I turn the truck and start up the hill. He points and says, "you can park there, it's over this way." I park and get out and start to follow him and we are soon standing side by side, hands on hips, staring down at a well pump. He looks at me for the first time, takes in my blonde pony tail, embroidered floral tank/dress top and says, "You're not the pump guy!" to which I respond, "You're not the bike guy."
He points me in the right direction and I soon find the bike guy who says, "park there and follow me!" He was more interested in showing me the hammock tied to the tree that got hit by lightening last week, than talking about bikes. "I was laying right there! I'm still not right. And Gary's well pump got hit by lightening, too!"

Wacky Tourists

A man and woman were watching the osprey for nearly 45 minutes, ooohing, ahhhing, applauding - having a grand old time. I asked if they were local and they said, no just driving through. We had a fun conversation about birds and then I asked if I could take their photo for the paper and take a quote, the man was happy and quick to say "yes", the woman jumped up and said, "No, that is a bad idea" looked at the man and said, "A REALLY BAD IDEA" and then they jumped in their car and sped off.
Torrid affair?
Bank Robbers?
Witness protection program?
Another wacky tourist sighting:
Two people frolicking in their underwear through an alfalfa field. At the junction of Hwy 20 and SR153. Farmer porn?

Namaste Lady

While at the Farmers Market on Saturday:
Sweet Old Lady: You are in my yoga class!
Me: Sorry, don't think so, I'm not in a yoga class.
Sweet Old Lady: Yes you are! You are in my yoga class!
Me: Okay. Namaste
..........Later that evening..........
I attend a charity dinner and out of 300 people, the Sweet Old Lady and I are assigned to the same table. What are the odds...
Sweet Old Lady: I know you from somewhere. Where do I know you?
Me: Yoga class.
Sweet Old Lady: (claps her hands) That's it!

Dead Angela

Why I couldn't get a breakfast burrito today:
Every Thursday I get a breakfast burrito. Last week I went to my favorite burrito place and a new employee was standing behind the counter. She stared at me strangely for the longest time before this happened:
Her - You could be someone I knew
Me - I could be
Her - You could be Angela
Me - Thank you, I'm sure Angela is a beautiful person
Her - ANGELA IS DEAD.
Me - *awkward straightening of menus and avoiding eye contact with crazy lady before grabbing burrito, throwing down money and running out of door.

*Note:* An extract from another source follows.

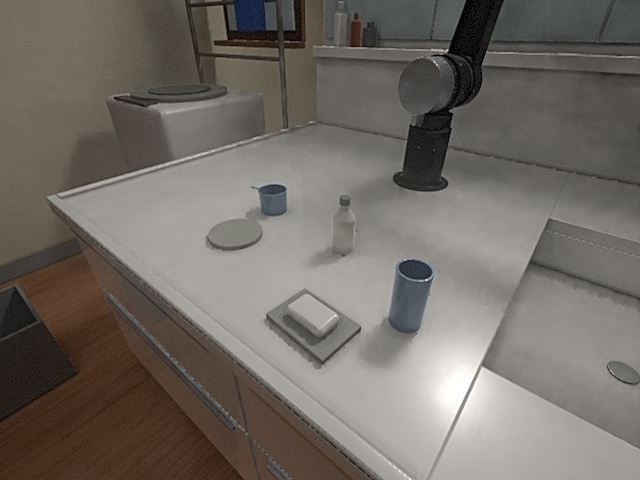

The Certified Bone Reconstructionalist

A week after ankle reconstruction, I went out to dinner at a local fundraiser. I had just gotten up from a folding chair - no small feat with only one good leg - and was balancing on the crutches when a local character with good intentions stepped up. 
Her: Sweetie! What did you do?
Me: Broke it, it's all good
Her: I'm a Certified Bone Reconstructionalist, I can fix that for you right now. (She bends over and grabs the cast with both hands, knocking me slightly off balance)
Me: (swinging leg out of her reach) Oh WHOA! OK, let's not do that right here, right now, alright?
Her: (snapping fingers in my face) You are right. Let's do it tomorrow. You give me a call, it's on the house.